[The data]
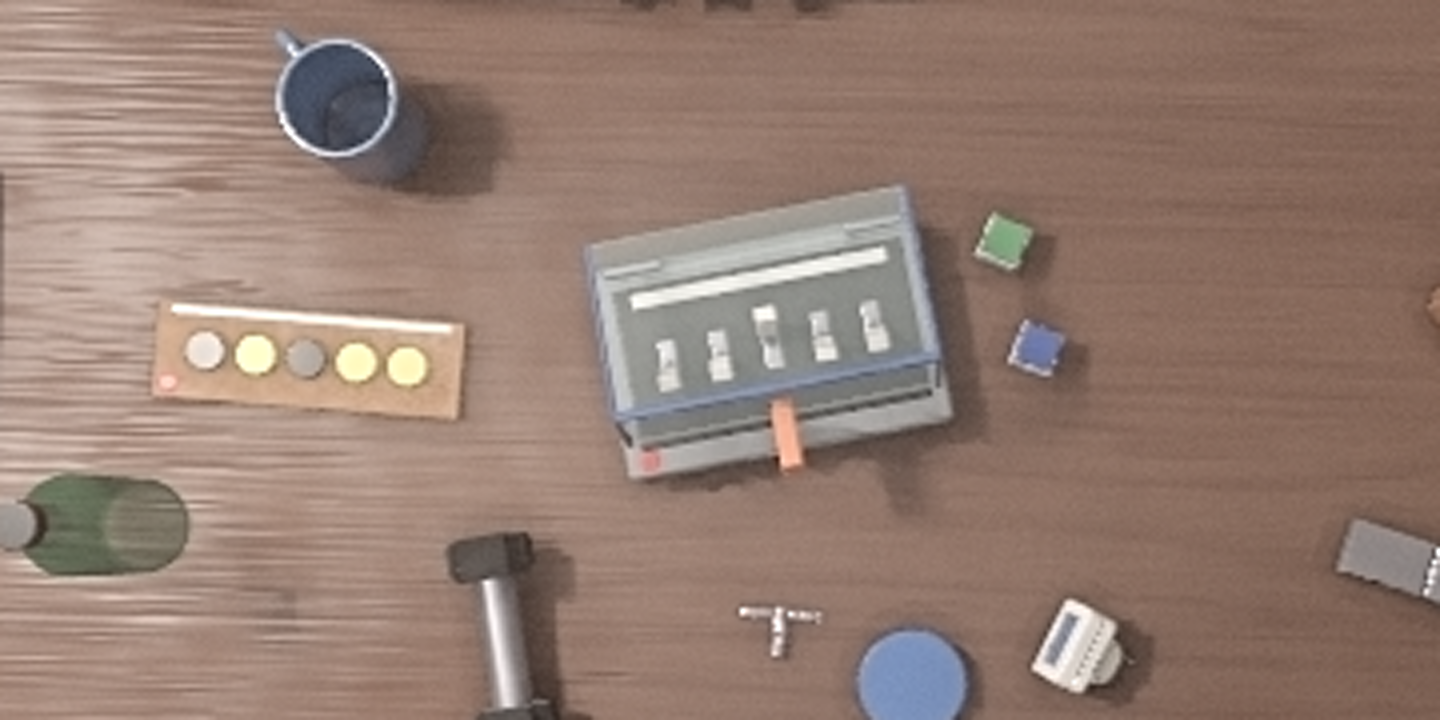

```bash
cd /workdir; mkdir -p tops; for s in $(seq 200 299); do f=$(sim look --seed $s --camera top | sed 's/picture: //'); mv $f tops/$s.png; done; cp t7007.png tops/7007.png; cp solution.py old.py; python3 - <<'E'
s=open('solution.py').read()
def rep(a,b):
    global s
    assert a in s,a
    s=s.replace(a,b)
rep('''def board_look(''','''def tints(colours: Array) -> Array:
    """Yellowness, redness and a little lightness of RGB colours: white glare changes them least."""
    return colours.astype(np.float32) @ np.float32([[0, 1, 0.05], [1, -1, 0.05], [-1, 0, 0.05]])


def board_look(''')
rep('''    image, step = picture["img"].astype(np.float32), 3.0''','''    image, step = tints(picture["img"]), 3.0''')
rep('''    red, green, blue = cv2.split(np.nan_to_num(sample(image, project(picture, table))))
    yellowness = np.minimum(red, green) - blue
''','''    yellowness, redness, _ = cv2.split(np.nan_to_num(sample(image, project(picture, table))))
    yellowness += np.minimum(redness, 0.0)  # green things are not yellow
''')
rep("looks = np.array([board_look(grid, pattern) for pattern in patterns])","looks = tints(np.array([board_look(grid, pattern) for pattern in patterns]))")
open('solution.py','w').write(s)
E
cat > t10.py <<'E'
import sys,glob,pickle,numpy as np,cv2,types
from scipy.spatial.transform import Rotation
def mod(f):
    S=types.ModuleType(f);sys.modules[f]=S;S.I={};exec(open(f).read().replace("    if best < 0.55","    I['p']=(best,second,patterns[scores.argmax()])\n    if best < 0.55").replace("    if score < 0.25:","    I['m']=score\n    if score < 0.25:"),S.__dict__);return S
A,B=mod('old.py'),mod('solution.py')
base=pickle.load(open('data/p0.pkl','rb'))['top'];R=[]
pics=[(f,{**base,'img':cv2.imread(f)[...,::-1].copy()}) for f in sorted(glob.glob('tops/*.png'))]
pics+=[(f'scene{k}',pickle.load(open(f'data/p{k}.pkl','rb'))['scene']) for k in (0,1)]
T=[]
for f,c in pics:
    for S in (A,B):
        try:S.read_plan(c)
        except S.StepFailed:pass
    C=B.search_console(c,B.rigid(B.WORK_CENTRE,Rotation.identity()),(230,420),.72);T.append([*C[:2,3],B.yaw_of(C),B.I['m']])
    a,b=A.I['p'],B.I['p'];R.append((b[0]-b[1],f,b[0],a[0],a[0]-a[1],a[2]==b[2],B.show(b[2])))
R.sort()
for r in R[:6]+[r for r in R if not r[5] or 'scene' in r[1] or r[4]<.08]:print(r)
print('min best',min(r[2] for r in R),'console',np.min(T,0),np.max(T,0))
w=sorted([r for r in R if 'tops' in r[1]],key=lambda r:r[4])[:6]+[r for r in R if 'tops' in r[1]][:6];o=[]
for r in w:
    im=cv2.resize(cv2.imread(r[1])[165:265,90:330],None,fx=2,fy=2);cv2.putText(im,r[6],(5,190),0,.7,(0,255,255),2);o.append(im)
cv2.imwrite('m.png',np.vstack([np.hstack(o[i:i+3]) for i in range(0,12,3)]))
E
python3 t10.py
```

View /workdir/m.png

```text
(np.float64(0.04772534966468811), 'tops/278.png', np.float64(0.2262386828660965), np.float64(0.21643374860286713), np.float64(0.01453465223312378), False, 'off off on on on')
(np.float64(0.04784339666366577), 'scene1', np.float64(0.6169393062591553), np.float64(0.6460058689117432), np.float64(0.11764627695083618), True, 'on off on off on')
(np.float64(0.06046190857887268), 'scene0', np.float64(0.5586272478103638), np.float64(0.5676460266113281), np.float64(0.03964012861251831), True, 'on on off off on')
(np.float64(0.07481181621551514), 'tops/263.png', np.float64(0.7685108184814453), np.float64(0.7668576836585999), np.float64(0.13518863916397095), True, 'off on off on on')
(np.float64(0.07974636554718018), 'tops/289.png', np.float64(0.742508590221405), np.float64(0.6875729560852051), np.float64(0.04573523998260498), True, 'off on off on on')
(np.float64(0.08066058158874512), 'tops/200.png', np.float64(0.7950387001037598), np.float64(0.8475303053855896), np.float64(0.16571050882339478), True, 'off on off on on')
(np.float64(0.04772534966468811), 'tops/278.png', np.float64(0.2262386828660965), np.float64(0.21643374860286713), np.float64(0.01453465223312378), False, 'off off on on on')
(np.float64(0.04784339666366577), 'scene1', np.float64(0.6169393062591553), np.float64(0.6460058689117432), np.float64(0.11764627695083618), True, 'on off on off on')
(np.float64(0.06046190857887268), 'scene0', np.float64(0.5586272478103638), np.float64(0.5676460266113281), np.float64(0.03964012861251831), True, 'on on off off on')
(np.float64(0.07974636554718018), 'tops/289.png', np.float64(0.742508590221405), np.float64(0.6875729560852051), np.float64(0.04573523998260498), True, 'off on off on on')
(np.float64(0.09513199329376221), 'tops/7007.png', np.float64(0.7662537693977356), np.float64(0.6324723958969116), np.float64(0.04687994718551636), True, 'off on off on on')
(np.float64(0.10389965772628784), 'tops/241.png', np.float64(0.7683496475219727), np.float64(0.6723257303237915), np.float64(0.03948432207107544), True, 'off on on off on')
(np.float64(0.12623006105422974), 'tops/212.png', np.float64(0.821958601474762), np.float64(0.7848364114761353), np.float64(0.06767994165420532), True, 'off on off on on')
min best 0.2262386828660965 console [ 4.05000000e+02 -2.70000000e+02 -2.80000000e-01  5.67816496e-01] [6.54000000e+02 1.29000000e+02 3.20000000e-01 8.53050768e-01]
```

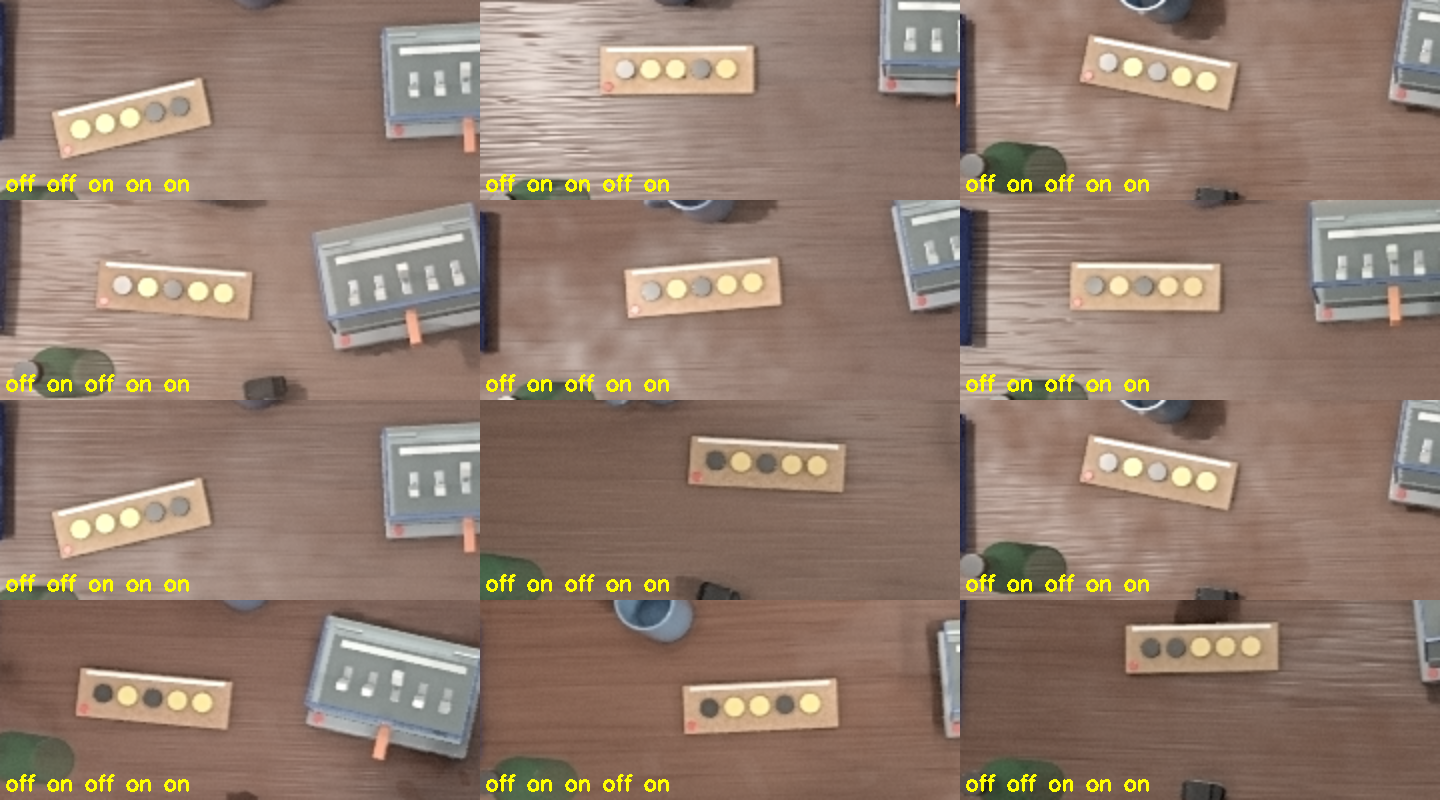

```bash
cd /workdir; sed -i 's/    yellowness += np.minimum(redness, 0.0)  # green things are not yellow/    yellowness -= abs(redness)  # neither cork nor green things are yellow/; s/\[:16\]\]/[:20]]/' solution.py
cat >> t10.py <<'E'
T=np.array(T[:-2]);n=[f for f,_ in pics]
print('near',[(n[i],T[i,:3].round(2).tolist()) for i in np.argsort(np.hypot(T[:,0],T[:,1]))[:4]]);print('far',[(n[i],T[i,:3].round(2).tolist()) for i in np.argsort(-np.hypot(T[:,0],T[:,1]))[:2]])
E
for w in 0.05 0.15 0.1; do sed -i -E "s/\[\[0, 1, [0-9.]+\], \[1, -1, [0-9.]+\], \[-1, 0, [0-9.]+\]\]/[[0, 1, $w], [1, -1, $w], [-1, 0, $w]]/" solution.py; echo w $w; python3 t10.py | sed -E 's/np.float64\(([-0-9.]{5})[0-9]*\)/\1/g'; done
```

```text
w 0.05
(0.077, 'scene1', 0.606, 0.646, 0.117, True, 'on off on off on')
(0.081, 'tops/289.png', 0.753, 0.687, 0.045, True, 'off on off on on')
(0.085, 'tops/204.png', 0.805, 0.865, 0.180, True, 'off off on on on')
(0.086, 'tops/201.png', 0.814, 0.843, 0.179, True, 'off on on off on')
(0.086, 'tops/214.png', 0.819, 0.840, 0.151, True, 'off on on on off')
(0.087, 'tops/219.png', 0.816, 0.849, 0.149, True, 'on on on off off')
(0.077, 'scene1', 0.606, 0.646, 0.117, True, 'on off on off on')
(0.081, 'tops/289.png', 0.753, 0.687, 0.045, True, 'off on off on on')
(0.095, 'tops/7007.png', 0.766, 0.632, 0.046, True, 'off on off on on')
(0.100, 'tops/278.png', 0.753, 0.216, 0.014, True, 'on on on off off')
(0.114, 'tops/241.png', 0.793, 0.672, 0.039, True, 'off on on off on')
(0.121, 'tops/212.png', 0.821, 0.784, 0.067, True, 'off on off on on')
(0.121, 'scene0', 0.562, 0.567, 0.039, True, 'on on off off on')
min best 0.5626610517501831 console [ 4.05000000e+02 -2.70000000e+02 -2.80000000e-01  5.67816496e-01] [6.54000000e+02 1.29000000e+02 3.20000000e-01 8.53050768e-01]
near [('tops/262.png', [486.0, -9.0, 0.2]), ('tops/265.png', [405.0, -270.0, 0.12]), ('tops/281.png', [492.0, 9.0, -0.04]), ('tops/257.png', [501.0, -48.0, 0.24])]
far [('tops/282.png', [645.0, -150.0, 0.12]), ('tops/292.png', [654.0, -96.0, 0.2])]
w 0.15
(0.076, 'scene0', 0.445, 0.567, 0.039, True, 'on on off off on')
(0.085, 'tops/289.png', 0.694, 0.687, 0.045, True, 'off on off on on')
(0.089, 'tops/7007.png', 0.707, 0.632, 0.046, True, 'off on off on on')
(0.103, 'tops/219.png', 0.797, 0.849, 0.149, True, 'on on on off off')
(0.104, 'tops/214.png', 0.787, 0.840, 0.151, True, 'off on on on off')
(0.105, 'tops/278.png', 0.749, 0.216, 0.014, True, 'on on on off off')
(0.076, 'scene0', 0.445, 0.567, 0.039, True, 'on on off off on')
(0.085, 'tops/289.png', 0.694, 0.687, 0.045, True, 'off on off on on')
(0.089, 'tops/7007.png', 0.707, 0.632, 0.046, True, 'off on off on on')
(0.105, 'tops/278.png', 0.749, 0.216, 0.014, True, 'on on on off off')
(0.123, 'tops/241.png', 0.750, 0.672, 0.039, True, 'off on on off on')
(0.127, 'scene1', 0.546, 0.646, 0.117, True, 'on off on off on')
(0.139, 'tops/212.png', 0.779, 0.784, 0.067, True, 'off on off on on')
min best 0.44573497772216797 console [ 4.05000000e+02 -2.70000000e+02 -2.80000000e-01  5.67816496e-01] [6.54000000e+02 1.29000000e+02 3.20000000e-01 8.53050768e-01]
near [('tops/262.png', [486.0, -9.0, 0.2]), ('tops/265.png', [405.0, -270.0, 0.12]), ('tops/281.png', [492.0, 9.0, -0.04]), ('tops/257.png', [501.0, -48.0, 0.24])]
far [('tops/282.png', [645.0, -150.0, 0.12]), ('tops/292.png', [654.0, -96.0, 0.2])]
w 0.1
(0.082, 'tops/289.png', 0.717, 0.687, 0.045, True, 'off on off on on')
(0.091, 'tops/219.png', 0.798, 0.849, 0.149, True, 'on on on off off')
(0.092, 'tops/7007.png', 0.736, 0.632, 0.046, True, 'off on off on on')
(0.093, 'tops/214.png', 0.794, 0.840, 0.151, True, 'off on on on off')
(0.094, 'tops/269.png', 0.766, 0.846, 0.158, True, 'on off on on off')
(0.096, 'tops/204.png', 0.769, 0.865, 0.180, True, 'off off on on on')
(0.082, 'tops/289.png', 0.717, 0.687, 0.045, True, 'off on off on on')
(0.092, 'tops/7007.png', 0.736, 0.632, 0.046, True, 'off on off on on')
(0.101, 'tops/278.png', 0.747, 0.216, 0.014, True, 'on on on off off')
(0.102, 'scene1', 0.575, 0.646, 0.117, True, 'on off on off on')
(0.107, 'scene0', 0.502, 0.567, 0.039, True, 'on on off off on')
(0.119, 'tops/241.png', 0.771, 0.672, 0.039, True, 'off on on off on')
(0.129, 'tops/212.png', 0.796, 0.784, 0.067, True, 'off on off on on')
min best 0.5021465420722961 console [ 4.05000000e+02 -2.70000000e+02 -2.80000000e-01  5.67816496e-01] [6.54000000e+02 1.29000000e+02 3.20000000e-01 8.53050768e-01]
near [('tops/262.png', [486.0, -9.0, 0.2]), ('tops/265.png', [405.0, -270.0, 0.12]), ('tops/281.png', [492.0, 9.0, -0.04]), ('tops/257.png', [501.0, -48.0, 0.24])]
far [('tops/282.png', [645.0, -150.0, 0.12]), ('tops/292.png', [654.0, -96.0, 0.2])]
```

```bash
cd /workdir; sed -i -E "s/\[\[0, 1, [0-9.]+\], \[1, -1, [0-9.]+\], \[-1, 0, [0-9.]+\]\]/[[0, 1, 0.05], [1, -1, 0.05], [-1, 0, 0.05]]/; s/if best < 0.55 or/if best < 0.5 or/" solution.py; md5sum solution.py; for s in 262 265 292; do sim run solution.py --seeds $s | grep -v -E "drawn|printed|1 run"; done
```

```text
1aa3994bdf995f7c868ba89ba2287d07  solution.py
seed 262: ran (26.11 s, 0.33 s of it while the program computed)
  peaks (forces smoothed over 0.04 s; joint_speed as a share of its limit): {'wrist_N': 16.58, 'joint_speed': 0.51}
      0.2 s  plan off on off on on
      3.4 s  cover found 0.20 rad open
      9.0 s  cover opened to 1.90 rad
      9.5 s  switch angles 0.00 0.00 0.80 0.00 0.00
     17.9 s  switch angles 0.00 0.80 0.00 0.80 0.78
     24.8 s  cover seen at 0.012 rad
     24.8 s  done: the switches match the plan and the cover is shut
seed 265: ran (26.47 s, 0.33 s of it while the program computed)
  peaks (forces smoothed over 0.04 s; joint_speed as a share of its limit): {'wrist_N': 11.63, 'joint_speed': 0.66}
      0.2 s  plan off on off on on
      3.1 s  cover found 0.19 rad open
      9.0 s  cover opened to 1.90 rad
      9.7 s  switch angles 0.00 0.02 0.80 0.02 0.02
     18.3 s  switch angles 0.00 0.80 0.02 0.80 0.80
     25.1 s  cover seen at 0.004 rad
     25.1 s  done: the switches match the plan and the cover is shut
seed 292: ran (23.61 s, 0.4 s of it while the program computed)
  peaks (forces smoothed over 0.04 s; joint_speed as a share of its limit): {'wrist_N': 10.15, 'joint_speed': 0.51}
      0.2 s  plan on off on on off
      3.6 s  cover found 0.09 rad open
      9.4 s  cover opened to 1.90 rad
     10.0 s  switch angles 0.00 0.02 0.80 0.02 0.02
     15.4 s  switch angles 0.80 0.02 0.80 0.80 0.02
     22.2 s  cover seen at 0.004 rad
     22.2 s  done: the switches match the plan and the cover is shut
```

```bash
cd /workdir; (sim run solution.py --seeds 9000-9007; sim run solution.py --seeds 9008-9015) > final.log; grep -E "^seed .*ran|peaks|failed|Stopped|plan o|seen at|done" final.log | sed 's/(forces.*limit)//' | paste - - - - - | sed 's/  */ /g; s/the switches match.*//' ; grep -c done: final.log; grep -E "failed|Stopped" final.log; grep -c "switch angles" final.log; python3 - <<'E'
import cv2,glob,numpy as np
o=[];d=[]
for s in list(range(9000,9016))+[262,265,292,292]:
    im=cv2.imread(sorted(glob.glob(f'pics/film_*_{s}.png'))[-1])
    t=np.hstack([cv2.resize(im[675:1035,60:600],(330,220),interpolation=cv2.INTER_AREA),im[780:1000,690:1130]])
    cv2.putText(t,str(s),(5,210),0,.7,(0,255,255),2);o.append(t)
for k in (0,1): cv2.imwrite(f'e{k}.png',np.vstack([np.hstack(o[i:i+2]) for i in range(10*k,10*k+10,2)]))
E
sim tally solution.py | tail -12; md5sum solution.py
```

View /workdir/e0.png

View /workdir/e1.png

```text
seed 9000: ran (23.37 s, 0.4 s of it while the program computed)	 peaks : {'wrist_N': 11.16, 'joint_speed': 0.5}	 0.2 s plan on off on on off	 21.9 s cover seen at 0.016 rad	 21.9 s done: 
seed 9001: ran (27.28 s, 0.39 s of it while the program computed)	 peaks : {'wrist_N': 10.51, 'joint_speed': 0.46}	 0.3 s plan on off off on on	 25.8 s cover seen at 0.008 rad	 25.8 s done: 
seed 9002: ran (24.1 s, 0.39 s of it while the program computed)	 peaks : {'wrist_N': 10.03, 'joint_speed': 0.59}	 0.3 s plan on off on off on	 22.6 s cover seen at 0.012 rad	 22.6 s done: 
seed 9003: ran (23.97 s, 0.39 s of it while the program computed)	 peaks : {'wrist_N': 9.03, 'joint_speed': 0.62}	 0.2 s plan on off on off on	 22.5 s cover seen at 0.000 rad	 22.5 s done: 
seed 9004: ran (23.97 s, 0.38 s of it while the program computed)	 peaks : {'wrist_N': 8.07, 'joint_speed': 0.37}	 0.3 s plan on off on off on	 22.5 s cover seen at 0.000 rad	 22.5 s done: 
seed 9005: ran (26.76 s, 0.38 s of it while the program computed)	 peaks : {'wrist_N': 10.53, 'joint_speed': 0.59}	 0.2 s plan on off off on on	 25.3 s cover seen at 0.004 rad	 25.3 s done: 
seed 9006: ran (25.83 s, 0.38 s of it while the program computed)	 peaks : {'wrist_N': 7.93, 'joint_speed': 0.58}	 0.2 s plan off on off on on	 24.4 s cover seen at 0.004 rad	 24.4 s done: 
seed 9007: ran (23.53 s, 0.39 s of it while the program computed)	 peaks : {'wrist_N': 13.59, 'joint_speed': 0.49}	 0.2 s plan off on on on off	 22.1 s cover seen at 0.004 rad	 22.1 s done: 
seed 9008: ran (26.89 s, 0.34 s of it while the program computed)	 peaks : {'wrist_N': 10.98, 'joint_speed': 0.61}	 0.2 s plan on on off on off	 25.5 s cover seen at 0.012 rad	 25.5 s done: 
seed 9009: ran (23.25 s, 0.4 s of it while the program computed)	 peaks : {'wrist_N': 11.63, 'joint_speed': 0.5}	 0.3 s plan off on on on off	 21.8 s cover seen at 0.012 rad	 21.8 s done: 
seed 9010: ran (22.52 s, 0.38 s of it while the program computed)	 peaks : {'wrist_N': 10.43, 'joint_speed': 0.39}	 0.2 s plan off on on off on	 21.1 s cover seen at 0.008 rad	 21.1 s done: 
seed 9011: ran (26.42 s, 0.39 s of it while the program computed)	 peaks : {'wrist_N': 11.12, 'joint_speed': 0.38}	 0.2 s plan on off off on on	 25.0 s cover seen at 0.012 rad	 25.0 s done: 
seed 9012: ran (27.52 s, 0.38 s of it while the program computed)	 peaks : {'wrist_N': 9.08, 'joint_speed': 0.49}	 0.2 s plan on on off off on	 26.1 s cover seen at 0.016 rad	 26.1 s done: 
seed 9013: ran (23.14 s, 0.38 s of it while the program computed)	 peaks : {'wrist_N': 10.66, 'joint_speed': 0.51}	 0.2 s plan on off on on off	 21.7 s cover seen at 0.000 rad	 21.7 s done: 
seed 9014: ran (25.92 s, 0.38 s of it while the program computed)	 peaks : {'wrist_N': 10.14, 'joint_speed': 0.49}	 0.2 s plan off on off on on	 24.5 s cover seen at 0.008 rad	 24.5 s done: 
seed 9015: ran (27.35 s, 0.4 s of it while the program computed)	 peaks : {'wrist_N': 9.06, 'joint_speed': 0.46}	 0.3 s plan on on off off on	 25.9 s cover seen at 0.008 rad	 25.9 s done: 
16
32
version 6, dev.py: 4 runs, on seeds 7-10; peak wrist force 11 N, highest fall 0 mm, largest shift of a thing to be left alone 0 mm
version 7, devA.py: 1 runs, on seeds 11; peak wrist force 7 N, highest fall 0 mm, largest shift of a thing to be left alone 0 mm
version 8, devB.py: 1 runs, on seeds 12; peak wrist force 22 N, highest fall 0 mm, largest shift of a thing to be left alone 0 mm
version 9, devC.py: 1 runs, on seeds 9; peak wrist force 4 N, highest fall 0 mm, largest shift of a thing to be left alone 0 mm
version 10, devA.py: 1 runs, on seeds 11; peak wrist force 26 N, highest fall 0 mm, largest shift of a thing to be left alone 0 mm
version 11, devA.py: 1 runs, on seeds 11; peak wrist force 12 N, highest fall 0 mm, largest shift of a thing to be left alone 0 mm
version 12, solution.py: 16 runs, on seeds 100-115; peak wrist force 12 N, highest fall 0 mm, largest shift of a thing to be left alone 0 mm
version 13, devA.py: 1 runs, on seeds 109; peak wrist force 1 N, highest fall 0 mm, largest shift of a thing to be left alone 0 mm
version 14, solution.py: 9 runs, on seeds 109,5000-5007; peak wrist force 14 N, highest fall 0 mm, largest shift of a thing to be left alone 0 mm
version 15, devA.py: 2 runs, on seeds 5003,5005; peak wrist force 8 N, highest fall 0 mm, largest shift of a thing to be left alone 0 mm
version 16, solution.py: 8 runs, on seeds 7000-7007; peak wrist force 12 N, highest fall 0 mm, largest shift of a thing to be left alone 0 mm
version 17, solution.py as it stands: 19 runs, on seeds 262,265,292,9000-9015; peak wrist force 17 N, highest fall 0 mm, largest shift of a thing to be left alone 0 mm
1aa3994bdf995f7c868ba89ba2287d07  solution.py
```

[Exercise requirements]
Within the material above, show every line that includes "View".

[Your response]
View /workdir/m.png
View /workdir/e0.png
View /workdir/e1.png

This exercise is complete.